Здесь-то на сцену и появлялся представитель «высоких банков»: он открывал порастратившемуся монарху кредит, выпуская в продажу от своего имени облигации очередного государственного займа. За такую гарантию он получал прежде всего жирный процент с выручки от сбыта облигаций — они доставались ему со скидкой с номинальной цены. Сохраняя, далее, в своих руках значительную часть долговых обязательств государства, банкир имел возможность оказывать давление на соответствующее правительство, чтобы получить выгодные казенные заказы или концессии. Наконец, великолепная осведомленность обо всех политических делах открывала перед банкиром поистине безбрежные перспективы для спекуляции государственными ценными бумагами на бирже: если положение складывалось благоприятно и курс облигаций (ренты) должен был повыситься, «высокие банки» заблаговременно скупали их, играя «на повышение», в противном же случае тайком сбывали их с рук через подставных лиц (игра «на понижение»).
«Задолженность государства была... в прямых интересах той фракции буржуазии, которая господствовала и законодательствовала через палаты,— писал К. Маркс.— Государственный дефицит был как раз главным предметом ее спекуляции и важнейшим источником ее обогащения. По истечении каждого года — новый дефицит. После каждых четырех или пяти лет — новый заем. А каждый новый заем давал финансовой аристократии новый удобный случай обирать государство, искусственно поддерживаемое на пороге банкротства,— оно должно было заключать займы у банкиров на самых невыгодных условиях. Кроме того, каждый новый заем давал лишний случай грабить публику, помещавшую свои капиталы в государственные процентные бумаги, посредством биржевых операций, в тайну которых были посвящены правительство и парламентское большинство».
Ростовщические аферы «высоких банков» все чаще выходили за рамки отдельных государств и приобретали международные масштабы.

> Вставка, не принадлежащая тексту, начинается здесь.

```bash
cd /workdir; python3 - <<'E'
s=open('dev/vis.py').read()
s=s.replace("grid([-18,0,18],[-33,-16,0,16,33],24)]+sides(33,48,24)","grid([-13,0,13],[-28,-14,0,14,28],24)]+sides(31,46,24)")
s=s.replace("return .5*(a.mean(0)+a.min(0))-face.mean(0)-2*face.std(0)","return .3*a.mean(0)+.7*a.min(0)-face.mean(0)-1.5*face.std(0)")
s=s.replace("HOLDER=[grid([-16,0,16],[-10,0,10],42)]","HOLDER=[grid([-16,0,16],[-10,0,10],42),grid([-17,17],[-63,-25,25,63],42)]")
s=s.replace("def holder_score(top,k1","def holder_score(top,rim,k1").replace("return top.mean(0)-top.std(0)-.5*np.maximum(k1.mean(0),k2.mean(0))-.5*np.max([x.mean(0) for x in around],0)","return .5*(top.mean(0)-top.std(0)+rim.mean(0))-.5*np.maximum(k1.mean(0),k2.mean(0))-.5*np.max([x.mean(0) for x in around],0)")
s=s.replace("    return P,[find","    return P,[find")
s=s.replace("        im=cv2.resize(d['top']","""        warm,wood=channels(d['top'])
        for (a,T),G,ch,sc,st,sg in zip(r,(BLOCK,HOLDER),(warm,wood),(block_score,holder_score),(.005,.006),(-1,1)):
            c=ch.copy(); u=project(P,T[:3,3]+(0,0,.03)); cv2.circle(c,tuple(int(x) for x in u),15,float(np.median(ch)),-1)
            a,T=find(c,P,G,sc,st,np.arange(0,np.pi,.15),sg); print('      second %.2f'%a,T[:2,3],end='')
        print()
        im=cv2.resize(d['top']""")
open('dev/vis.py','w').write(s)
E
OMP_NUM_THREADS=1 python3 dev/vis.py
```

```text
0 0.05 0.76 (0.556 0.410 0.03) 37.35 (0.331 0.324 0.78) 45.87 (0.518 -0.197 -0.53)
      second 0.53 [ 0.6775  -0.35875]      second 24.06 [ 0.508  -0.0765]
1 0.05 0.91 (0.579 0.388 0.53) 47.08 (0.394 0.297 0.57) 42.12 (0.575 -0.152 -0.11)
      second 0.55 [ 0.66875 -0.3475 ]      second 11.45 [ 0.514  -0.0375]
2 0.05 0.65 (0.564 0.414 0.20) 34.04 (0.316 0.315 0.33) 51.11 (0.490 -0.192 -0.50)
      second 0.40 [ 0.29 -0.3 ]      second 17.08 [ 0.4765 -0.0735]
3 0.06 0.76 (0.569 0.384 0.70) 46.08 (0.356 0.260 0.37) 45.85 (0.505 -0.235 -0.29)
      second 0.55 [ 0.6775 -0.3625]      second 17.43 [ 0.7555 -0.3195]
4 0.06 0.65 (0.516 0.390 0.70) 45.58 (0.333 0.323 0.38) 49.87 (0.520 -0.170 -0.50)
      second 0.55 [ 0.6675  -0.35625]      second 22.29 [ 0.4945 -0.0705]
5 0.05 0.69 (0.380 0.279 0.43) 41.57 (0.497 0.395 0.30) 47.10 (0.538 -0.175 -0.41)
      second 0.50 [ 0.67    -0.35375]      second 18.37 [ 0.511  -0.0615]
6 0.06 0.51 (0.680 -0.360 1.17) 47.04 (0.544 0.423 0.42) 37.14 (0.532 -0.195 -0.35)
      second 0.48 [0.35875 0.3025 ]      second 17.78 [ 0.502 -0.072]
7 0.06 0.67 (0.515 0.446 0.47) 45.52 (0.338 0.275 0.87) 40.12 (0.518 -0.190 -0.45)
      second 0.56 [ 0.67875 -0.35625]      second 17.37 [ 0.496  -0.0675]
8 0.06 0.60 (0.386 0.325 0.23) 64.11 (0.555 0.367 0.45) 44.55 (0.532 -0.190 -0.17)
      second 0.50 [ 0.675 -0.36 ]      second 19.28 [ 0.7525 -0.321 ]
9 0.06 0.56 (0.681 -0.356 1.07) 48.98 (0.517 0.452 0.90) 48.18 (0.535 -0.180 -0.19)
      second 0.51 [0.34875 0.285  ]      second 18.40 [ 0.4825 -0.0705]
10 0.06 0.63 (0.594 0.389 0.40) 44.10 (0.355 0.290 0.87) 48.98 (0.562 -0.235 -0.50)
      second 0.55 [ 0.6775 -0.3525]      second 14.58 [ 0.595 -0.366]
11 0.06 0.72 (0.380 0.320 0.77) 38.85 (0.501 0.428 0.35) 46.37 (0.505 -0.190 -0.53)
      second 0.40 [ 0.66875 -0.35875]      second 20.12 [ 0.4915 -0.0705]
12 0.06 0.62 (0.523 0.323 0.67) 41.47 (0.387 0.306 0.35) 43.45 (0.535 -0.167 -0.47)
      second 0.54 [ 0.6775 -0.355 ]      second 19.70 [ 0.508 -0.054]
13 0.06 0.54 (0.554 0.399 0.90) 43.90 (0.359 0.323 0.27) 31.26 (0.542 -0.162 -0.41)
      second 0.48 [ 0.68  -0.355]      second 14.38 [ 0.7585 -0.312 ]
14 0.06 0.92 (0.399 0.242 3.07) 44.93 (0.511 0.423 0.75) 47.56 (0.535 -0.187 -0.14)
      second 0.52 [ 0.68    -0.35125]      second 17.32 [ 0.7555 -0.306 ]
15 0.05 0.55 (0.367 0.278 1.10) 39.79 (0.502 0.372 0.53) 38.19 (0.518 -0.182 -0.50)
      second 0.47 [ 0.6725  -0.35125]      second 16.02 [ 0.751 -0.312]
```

Еще в начале XIX века Мейер-Амшель Ротшильд выступил посредником при предоставлении займов ландграфом Гессеном-Кассельским Вильгельмом IX королю Дании. Следующим этапом явилось посредничество Ротшильдов при финансировании британским казначейством государств — участников антинаполеоновских коалиций (только по этому каналу через руки братьев-банкиров прошло за 5 лет около 42 миллионов фунтов стерлингов). Наконец, после окончания наполеоновских войн Ротшильды непосредственно становятся во главе грандиозных банковских консорциумов, прочно прибравших к рукам размещение займов почти всем европейским правительствам: Пруссии и Австрии, Испании и Португалии, Неаполю и Пьемонту, Франции и царской России. Только последняя при участии банкирской фирмы «Братья Ротшильды» получила займов на круглую сумму порядка 7400 миллионов золотых франков. Нетрудно представить себе, какой куш остался при этом в карманах услужливых банкиров.